After I finished my call, and set the first part of my plan into motion, I took a shower and got ready for bed. Daphne and Logan called just like they’d said they would, and I talked to both of them. I didn’t say a word to either about my plan to steal the candle, though. Vic was right. I couldn’t involve them in what I was about to do, no matter how much I would have liked their support and understanding. Besides, I didn’t want to wreck things between Logan and his dad by asking the Spartan to help me. They’d just started talking again, and I wasn’t going to come between them. Not when I knew how much Logan had missed his dad and yearned for his love, support, and approval all these years.
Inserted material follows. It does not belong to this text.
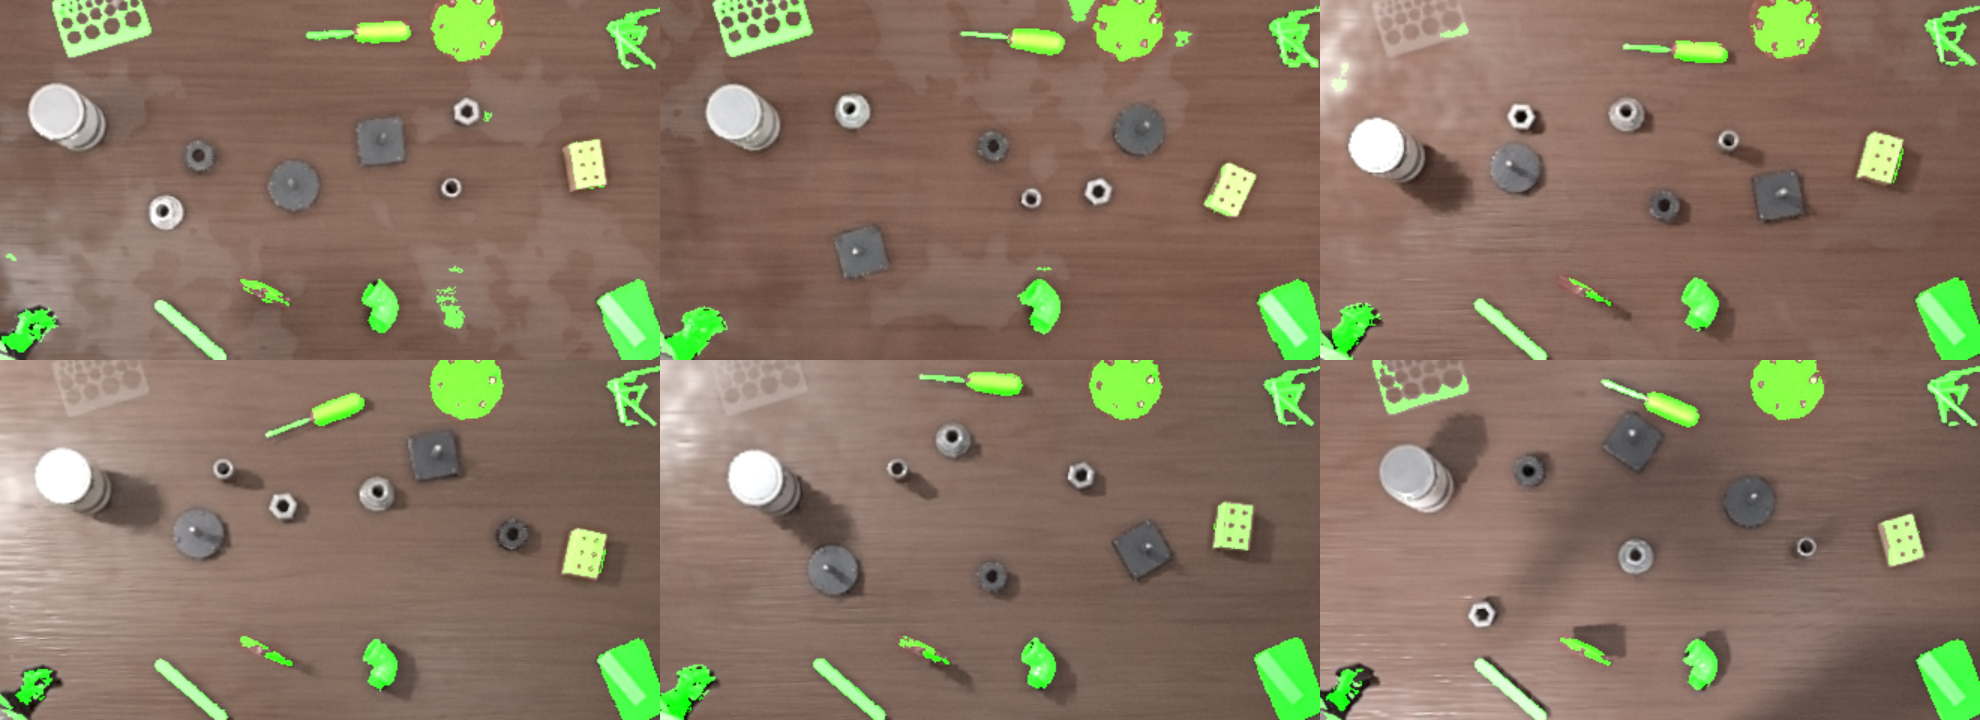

Oh, I knew Logan, Daphne, and the rest of my friends would be angry when they found out what I’d done, but that was a consequence I was just going to have to live with.

So the next day, I went about my usual routine. Weapons training in the gym, where I apologized to everyone for pitching such a massive fit in the infirmary yesterday. Morning classes. Lunch. Afternoon classes. The day passed by in a perfectly normal fashion, right up until it was time for me to work my usual shift at the Library of Antiquities.

Alexei was waiting in the hallway outside my dorm room when I was ready to leave, and he walked me over to the library. He didn’t say anything to me, and I didn’t speak to him. Other than my apology, I hadn’t said a lot to any of my friends today, and they’d given me the space they thought I needed. I did need the space—just not for the reasons they assumed. I couldn’t exactly steal the candle if they were all watching me like, well, Black rocs.